Al pasar de los días, llegado el 1 de noviembre, Jacinto ya sabía que sus tías ponían la ofrenda muy temprano, por lo que antes de que ellas despertaran salió de su casa, decidido a no regresar ese día para no darles el dinero. Cuando sus tías despertaron, lo buscaron con la esperanza de que hubiera cambiado de opinión, pero éste ya no estaba en la casa.

—¡Ay Amelia —exclamó Yolanda—. ¿Qué vamos a hacer? Jacinto se salió y no nos dio nada ¿Qué le pondremos a mamá y papá?

Entonces, cuando vio que su hermana estaba a punto de llorar, tuvo una idea:

—Sólo nos resta ponerles lo que comeremos hoy: un caldo de yerbamoras con tortillas de mano y jarritos de agua. Anda Amelia, no llores y acompáñame a traer las yerbamoras que abundan por el río, pasando el puente Santísimo. Sé que mamá, papá y mi hermana Carmelita entenderán.

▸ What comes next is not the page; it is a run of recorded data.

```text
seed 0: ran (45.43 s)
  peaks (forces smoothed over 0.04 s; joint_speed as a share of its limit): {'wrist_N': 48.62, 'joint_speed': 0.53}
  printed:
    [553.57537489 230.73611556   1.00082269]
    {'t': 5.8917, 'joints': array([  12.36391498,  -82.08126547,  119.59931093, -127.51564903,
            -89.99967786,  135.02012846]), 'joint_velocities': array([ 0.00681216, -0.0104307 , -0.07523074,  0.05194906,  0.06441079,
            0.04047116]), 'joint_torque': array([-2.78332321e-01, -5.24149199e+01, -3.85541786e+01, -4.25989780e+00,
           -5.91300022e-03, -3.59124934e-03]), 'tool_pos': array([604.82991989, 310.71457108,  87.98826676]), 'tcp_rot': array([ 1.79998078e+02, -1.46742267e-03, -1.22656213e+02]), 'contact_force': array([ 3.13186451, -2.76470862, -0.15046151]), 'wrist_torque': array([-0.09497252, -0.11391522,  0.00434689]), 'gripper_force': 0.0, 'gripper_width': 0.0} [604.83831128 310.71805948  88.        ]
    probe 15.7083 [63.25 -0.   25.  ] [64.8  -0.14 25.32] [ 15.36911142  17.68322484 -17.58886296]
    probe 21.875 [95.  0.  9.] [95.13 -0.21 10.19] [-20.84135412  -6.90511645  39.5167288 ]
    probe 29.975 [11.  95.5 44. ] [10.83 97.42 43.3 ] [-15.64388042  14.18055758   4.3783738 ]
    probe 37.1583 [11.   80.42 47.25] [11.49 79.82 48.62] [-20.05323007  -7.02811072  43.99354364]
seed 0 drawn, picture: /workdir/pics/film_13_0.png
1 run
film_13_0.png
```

Saumerio en mano, las tías de Jacinto colocaron su ofrenda tal como lo habían dispuesto: colocaron los retratos de sus familiares con una velita y un poco de flor de muerto que les habían regalado.  Antes del mediodía, soplaron el copal formando una cruz y dieron la bienvenida a los fieles difuntos en náhuatl.

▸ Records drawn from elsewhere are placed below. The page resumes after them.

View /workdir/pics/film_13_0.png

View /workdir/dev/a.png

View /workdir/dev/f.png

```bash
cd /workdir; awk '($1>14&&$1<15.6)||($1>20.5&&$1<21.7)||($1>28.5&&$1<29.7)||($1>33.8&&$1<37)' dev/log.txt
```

Jacinto estaba en el cerro Tepecila y ya había comido su almuerzo. Después de eso, decidió subirse al gran árbol que estaba allí y tomar una siesta en una de sus ramas que eran muy grandes, pues ya había dormido ahí con anterioridad.

Al despertarse, se percató que ya era muy noche. Intentó bajar de la rama, pero por alguna razón no pudo. Las tías no lo buscaron porque pensaron que estaría en casa de Macario para que no le pidieran dinero. Al día siguiente, el 2 de noviembre, Jacinto escuchó unos lamentos y quejidos que lo hicieron despertar, justo antes del amanecer.

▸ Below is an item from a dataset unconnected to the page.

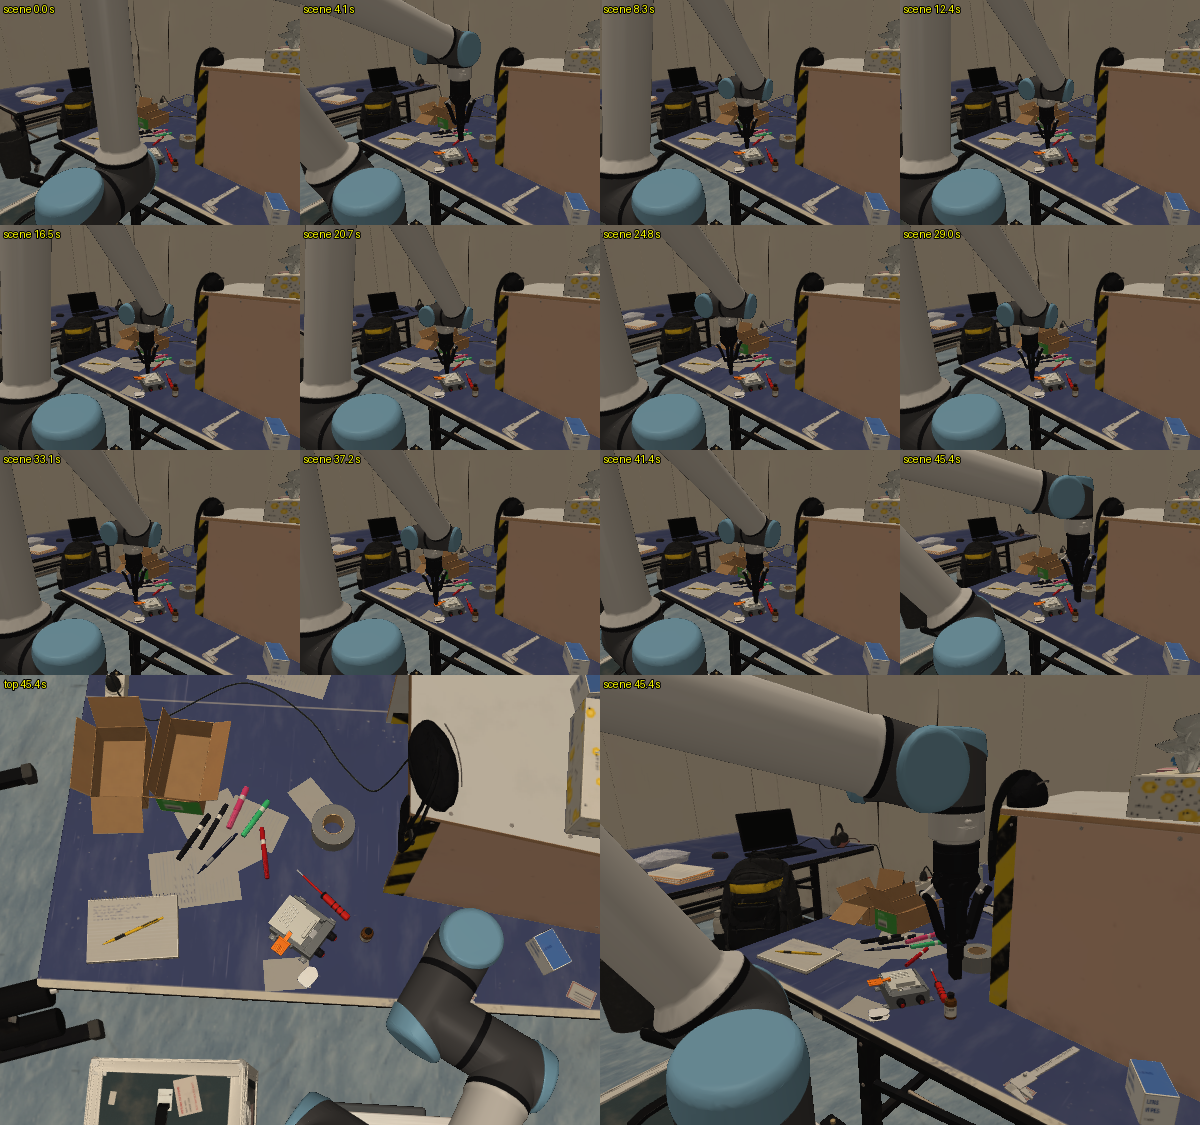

El joven pensó que la fila de personas que veía, robaría al cafetal aledaño a su terreno. Pensó pedirles que lo ayudaran a descender del árbol. Observó que las personas se alumbraban con velas y cargaban grandes canastos con frutas, panes de muerto, tamales y jarros con agua. Al final venían sus papás y abuelitos, con un plato de yerbamoras, tortillas y agua. Su rostro estaba muy triste.

Detrás de ellos, venían a oscuras quienes habían sido olvidados por sus familiares: entre lamentos y lágrimas continuaron su paso hacia lo alto del cerro. Jacinto no daba crédito a lo que sus ojos veían. Comenzó a gritar, llorar y pedir auxilio. Intentó bajar deprisa, pero se rompió la rama del árbol y cayó, golpeándose la cabeza.

Al amanecer, las tías de Jacinto fueron con Macario, pero se encontraron con la sorpresa de que no estaba ahí. Éste les contó que su sobrino estaría en un árbol de su terreno.

Al llegar al pie del cerro, su perro comenzó a ladrar mucho y a aullar, esto les preocupó. Al llegar al lugar, lo vieron acostado de lado en la piedra, descalzo y con los pies enlodados, como si hubiera caminado mucho. Lo más curioso fue que tenía al lado un tazón con caldo de yerbamoras, un jarro de agua y una tortilla.

Las tías intentaron despertarlo, pero ya había fallecido. Macario observó que donde estaba la gran rama estaban unas monedas de oro, por lo que pensaron que las almas se llevaron a Jacinto.

Así como ésta, hay otras leyendas e historias en Amatlán de los Reyes.